Friday, September 16, 2011

Barack Obama’s Wings of Wax

Barack Obama’s Wings of Wax:

Presidencies can go through various stages in terms of their effect on the opposition – from eliciting respect and some amount of fear, to provoking anger, to becoming the object of ridicule. Barack Obama has reached the third stage.


Dana Milbank of the Washington Post has written a column in which he cites passages from Obama’s speech to a joint session of Congress last night and then chronicles the reaction among congressional Republicans, which included chuckles, guffaws and giggles. Hostility to Obama has given way to indifference to what he says; witness the fact the GOP did not even feel the need to provide a televised response to Obama’s speech. And of course, it didn’t help that the president’s address was relegated to pre-primetime, in order not to compete with an NFL game.

Just as significantly, Milbank reports there were empty seats on the Democratic side last night. “Democrats lumbered to their feet to give the president several standing ovations, but they struggled at times to demonstrate enthusiasm,” according to Milbank. “When Obama proposed payroll tax cuts for small businesses, three Democrats stood to applaud.

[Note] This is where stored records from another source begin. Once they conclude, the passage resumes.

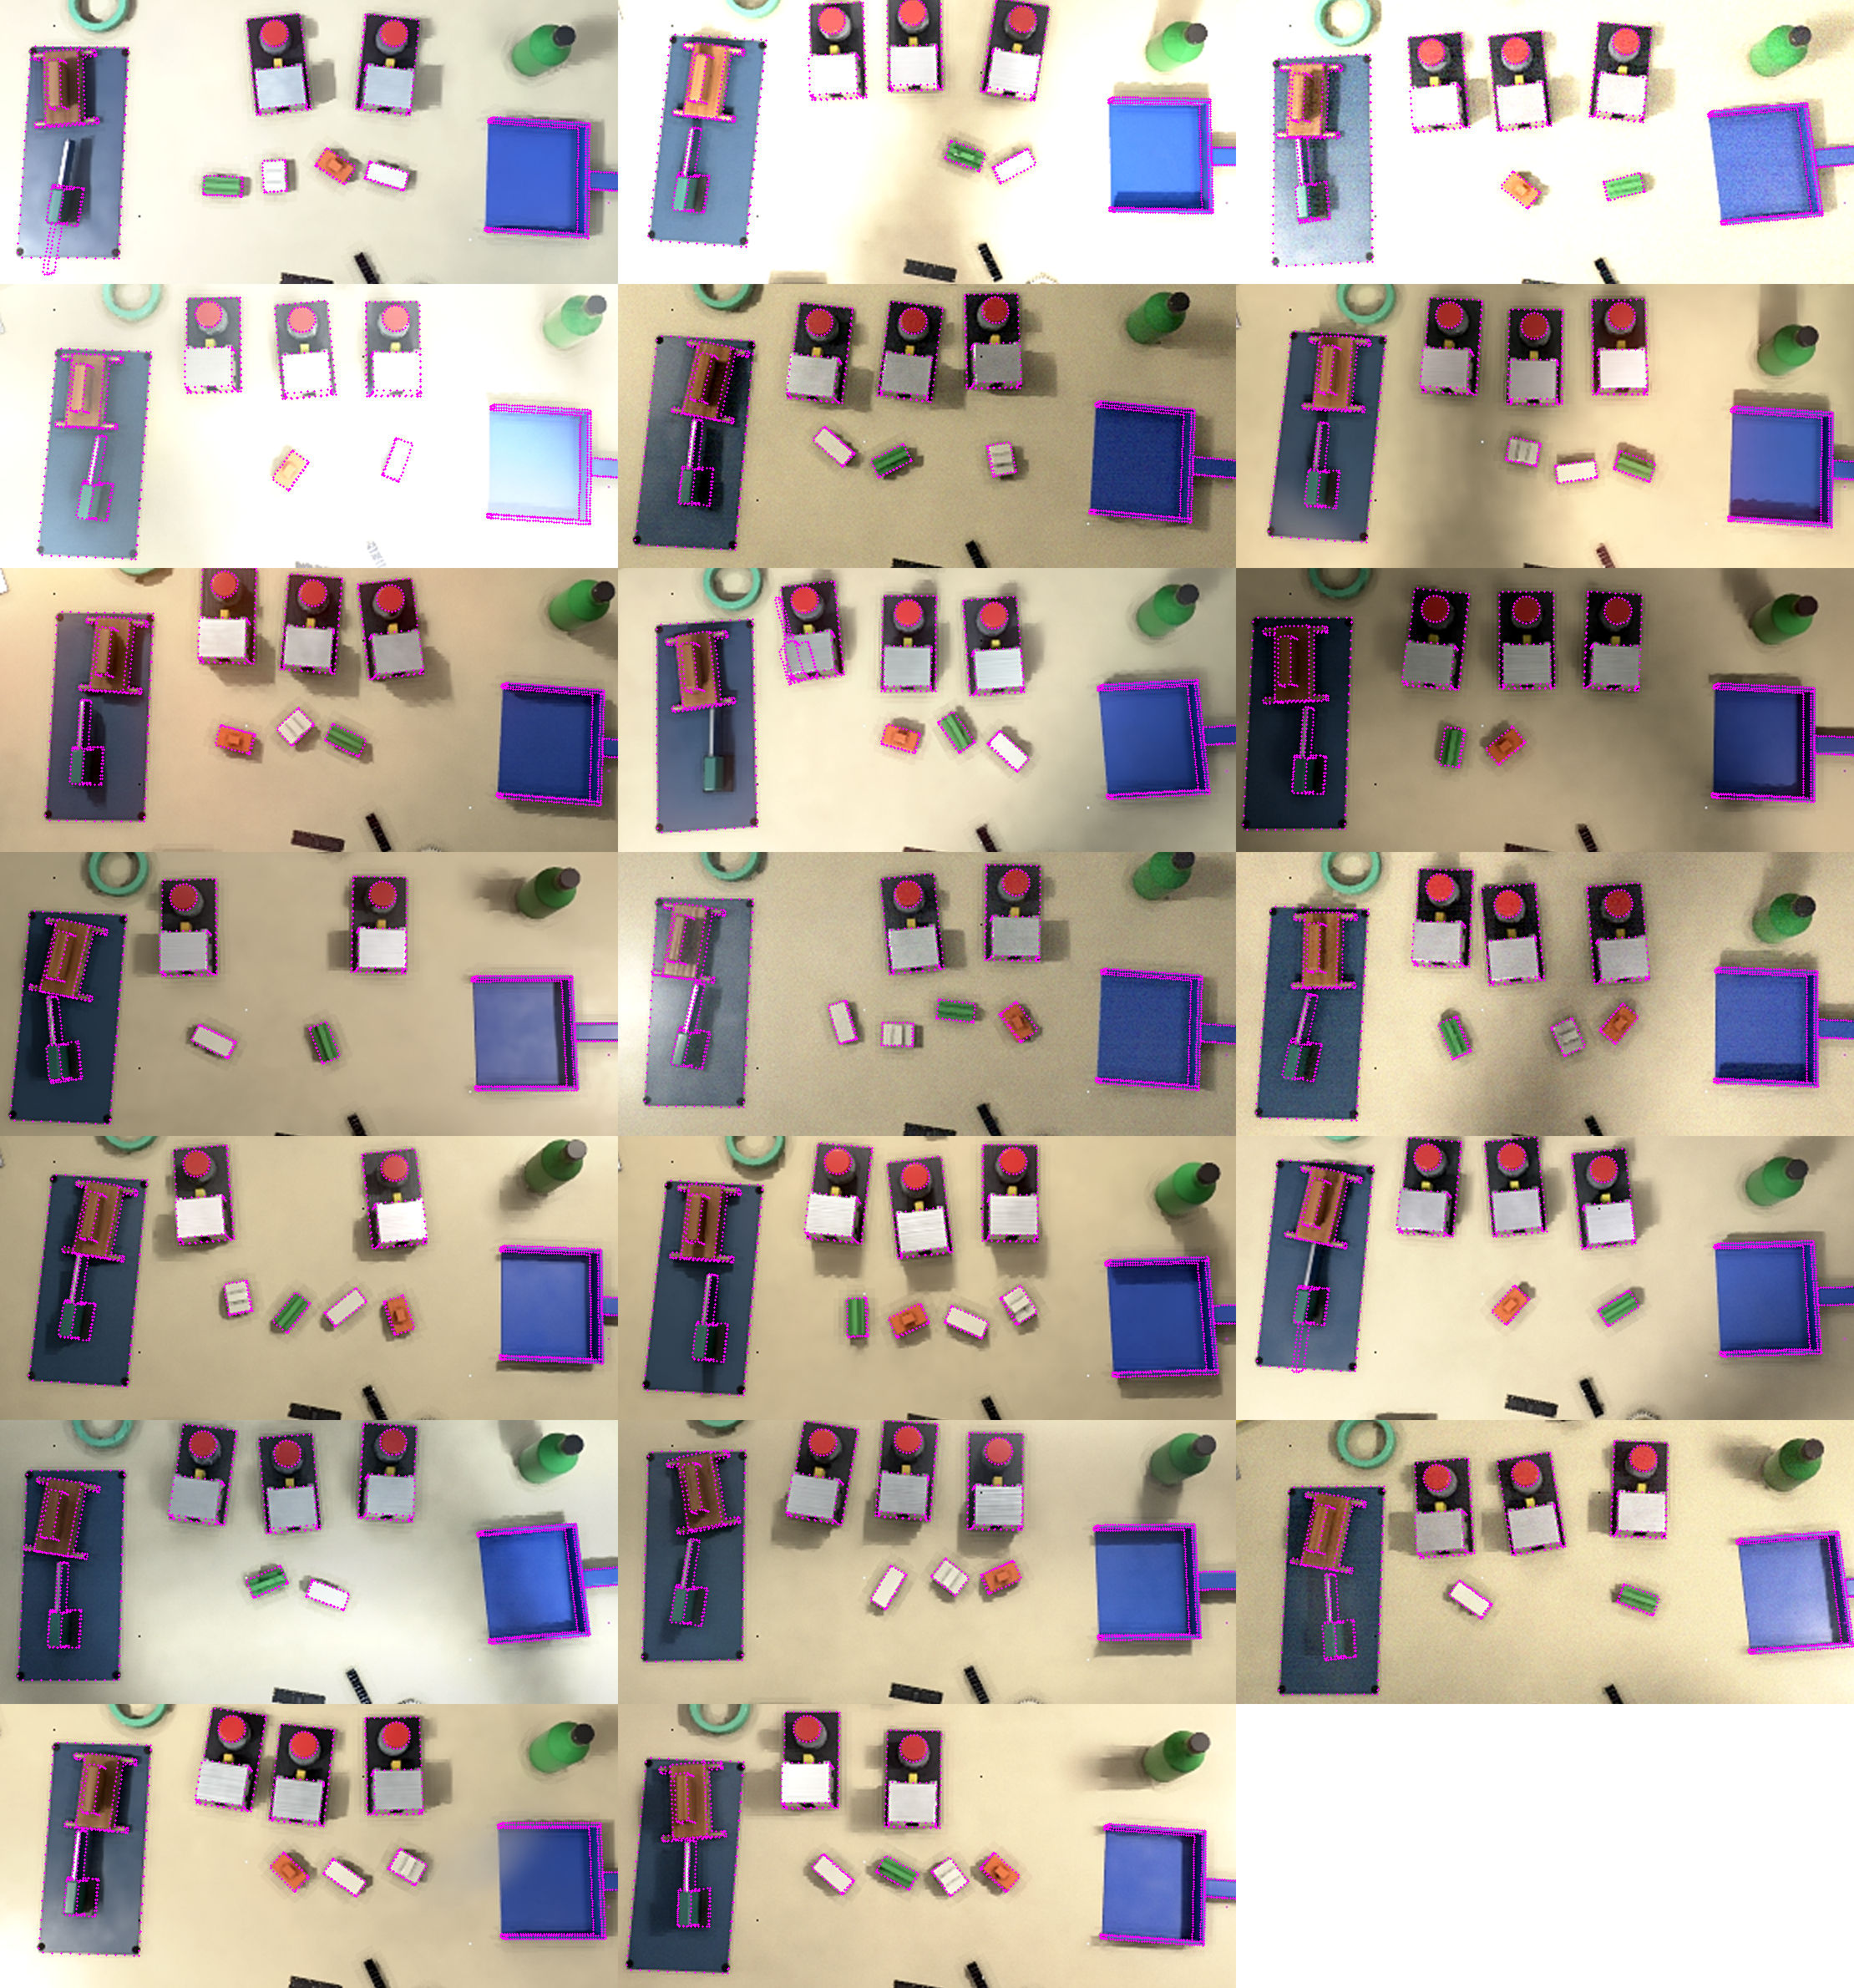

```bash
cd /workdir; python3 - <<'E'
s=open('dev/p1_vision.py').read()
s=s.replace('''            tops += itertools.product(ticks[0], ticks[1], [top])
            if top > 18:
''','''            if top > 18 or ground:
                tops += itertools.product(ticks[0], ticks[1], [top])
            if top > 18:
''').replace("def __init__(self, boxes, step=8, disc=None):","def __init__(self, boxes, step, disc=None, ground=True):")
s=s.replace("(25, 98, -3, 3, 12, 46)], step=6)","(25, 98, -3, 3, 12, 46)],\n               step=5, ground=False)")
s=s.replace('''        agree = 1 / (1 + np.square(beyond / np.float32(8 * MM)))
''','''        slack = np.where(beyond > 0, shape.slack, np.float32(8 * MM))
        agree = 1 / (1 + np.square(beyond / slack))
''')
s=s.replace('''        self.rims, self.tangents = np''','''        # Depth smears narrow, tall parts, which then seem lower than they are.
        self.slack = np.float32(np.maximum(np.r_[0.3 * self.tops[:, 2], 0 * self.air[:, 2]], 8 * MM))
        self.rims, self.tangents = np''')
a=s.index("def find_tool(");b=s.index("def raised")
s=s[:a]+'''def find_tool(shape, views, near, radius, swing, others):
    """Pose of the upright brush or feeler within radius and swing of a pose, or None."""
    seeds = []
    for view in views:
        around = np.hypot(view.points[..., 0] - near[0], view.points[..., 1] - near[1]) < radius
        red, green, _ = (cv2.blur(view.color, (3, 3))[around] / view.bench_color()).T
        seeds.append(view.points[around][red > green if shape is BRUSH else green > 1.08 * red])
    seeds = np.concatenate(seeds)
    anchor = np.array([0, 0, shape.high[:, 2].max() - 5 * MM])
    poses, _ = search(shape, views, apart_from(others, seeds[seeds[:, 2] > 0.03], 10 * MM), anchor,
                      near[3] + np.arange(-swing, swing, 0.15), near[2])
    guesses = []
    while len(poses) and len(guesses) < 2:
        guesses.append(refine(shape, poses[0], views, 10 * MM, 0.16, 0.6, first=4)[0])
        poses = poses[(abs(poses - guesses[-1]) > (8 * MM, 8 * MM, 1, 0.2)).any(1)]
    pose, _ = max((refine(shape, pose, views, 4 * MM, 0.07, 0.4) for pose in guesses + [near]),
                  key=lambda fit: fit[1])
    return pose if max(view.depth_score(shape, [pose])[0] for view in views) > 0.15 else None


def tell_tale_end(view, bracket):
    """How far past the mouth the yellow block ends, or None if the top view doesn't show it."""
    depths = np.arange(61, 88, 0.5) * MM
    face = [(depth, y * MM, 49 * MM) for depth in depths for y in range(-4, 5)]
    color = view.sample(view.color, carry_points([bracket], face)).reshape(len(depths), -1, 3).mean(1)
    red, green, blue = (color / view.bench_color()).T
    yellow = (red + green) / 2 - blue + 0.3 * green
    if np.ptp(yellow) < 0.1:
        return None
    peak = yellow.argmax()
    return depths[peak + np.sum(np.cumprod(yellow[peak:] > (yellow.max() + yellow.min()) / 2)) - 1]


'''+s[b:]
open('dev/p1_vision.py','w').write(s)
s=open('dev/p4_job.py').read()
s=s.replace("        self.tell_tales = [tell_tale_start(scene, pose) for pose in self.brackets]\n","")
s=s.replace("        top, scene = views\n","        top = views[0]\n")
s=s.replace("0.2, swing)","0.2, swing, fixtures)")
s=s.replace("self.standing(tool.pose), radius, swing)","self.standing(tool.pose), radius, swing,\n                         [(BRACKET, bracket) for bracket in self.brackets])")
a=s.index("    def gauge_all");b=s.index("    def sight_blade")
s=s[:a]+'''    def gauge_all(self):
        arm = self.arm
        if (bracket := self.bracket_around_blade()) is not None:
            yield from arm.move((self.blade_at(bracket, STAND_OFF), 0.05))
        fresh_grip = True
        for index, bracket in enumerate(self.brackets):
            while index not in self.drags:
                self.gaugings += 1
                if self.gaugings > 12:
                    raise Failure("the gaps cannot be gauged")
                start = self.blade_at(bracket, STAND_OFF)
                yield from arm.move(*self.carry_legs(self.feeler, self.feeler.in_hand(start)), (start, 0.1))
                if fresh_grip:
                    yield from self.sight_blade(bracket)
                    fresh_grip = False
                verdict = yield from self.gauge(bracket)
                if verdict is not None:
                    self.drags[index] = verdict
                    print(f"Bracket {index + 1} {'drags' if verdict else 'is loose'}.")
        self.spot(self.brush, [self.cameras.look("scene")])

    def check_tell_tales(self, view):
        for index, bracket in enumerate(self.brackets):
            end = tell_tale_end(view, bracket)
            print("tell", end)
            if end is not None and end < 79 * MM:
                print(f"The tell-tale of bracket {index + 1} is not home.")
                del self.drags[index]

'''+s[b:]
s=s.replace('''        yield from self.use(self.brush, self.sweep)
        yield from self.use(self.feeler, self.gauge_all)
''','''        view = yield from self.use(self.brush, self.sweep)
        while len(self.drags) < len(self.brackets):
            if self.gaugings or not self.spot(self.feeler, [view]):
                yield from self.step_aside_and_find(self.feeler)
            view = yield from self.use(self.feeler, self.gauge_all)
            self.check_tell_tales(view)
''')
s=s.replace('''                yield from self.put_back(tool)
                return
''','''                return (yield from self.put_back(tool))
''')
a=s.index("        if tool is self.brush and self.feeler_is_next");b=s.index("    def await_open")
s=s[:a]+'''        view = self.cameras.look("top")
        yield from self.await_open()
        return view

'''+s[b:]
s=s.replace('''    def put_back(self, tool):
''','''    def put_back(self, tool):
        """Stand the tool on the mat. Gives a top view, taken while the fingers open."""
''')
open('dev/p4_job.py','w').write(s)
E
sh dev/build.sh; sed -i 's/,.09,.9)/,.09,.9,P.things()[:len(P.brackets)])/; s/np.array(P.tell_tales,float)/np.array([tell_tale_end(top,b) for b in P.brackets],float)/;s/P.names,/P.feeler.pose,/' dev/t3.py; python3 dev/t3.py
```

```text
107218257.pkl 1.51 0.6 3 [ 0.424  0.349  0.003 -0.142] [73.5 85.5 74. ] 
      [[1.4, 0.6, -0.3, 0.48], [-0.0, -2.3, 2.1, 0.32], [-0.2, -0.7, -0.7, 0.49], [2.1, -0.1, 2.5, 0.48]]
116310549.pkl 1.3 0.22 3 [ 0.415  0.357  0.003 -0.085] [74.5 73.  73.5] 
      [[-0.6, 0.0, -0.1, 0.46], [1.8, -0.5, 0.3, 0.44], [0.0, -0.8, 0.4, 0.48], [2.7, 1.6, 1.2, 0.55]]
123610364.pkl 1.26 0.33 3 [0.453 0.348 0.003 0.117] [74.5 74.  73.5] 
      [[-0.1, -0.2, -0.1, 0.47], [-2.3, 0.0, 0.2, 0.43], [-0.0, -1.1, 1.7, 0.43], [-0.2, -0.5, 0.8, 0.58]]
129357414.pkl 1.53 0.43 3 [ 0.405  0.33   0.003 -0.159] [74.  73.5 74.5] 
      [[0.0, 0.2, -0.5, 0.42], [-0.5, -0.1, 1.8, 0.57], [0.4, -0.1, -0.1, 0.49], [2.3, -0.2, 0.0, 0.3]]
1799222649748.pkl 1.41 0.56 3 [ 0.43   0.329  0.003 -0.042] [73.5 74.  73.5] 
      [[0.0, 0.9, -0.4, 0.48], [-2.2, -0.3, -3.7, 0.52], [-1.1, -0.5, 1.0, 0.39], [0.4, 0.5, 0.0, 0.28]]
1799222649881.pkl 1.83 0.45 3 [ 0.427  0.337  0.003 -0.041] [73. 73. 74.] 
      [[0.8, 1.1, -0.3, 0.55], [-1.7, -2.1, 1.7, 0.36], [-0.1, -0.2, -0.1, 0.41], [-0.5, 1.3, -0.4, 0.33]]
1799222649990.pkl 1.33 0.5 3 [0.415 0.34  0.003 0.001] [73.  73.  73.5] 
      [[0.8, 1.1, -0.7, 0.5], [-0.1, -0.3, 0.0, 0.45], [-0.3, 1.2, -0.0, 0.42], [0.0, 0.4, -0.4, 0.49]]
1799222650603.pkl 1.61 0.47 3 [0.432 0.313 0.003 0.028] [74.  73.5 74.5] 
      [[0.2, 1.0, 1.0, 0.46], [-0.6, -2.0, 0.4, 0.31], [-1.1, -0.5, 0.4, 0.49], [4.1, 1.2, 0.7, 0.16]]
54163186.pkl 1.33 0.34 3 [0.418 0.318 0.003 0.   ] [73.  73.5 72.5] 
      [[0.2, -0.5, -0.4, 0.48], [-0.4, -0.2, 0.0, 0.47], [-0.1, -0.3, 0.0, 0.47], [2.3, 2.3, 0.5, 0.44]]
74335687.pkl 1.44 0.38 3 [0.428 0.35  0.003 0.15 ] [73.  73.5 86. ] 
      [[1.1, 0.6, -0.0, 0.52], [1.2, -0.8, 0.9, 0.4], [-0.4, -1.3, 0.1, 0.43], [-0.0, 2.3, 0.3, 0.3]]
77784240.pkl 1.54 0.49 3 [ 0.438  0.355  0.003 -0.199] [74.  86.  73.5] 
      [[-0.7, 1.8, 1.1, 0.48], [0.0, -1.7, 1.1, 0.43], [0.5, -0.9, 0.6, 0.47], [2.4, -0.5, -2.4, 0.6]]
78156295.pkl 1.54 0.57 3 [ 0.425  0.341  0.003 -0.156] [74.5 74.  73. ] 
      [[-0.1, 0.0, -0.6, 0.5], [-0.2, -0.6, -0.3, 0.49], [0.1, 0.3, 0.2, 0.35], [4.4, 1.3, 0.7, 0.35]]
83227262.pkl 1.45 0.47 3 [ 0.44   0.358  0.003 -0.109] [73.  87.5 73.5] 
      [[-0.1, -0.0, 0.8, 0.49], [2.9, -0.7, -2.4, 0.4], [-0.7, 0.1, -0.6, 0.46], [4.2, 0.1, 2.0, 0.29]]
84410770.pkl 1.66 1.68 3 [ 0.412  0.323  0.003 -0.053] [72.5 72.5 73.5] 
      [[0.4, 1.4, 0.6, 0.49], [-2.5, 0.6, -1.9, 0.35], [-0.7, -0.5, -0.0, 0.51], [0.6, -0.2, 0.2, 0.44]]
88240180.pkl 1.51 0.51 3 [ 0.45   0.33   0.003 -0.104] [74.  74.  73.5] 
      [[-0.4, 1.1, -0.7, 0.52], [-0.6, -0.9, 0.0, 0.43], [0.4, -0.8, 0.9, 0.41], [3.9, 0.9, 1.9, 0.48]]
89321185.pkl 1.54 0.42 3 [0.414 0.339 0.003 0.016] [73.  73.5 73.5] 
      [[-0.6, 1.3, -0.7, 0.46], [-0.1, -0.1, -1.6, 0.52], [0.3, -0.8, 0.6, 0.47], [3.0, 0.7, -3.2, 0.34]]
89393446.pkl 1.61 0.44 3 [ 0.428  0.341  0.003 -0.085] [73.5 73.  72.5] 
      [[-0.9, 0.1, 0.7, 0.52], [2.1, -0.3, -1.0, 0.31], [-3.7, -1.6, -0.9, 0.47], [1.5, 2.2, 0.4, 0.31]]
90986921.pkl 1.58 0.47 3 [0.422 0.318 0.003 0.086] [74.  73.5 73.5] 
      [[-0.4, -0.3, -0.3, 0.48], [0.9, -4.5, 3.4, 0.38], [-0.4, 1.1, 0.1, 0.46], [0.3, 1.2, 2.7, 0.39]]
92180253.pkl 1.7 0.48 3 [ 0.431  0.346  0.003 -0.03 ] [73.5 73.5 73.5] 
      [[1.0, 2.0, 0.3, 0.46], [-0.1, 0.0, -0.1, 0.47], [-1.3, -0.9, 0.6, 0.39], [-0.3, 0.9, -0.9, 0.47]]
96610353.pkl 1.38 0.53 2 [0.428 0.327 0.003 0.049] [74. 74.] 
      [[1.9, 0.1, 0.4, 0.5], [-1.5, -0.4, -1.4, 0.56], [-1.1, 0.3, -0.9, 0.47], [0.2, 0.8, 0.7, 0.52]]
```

Summer jobs for disadvantaged youth brought six Democrats to their feet, and a tax credit for hiring the long-term unemployed produced 11 standees. Obama spoke quickly, urgently, even angrily. Rep. Jesse Jackson (D-Ill.) stared at the ceiling. Rep. Peter Welch (D-Vt.) scanned the gallery. Rep. Jim Moran (D-Va.) was seen reading a newspaper. And Republicans, when they weren’t giggling, were mostly silent.”

Milbank added, “Presidential addresses to Congress are often dramatic moments. This one felt like a sideshow. Usually, the press gallery is standing-room-only; this time, only 26 of 90 seats were claimed by the deadline. Usually, some members arrive in the chamber hours early to score a center-aisle seat; 90 minutes before Thursday’s speech, only one Democrat was so situated.”

As Jimmy Carter can tell you, for a president to become an object of disdain and apathy is a very dangerous place to find himself.

It has been a stunning fall from grace for Obama, a man who, upon taking office, was routinely compared to Kennedy, to FDR, and even to Lincoln. One is tempted to say those comparisons were unfair to Obama, except that he did so much to invite them.

By now, the cult-like effect Obama had on his supporters is a distant, fading memory. The Greek columns built for his convention speech now look simply silly, as does Obama’s promise to heal the earth and reverse the ocean tide. His core appeal was aesthetic, and hence fleeting. It turns out Obama really was best equipped to be a community organizer and a state senator and perhaps not very much more than that. But Obama, a man of extraordinary self-regard, decided he was the world-historical person we had been waiting for. (What can one say about a person who surrounded himself with aides who referred to him as “Black Jesus” during the campaign?)

In a coincidence that calls to mind William Blake’s “fearful symmetry” phrase, it was also Dana Milbank who in July 2008, months before Obama was elected, reported that Obama attended an “adoration session” with Democratic lawmakers in the Cannon Caucus Room, where even committee chairmen arrived early, “as if for the State of the Union.”

Inside, according to a witness, Obama told the House members, “This is the moment…that the world is waiting for,” adding: “I have become a symbol of the possibility of America returning to our best traditions.”

Some of us warned at the time that any man who believes he is “the moment that the world is waiting for” and views himself as “the symbol of the possibility and best traditions of America” is an individual of staggering arrogance. To which I added this:


That is doubly so when, like Obama, you have achieved nothing so far in your life —in terms of scholarship or literature, legislation, acts of valor, self-sacrifice, or anything else – that qualifies you to view yourself in quasi-Messianic terms. One increasingly senses with Obama that he views himself not as a presidential candidate but as a world celebrity, with all the vanity and arrogance that accompanies such people. Obama, a literate man, might want to reacquaint himself with the Book of Proverbs, which warns that “pride goes before destruction, a haughty spirit before a fall,” and the story of Icarus. Barack Obama is a very talented political figure, but he is not indestructible. And right now he is flying closer and closer to the sun. At some point – it’s hard to tell when – the wings of wax will begin to melt.
There is some poignancy in saying that for Barack Obama, a decent but imperious man, the wings of wax have finally melted away.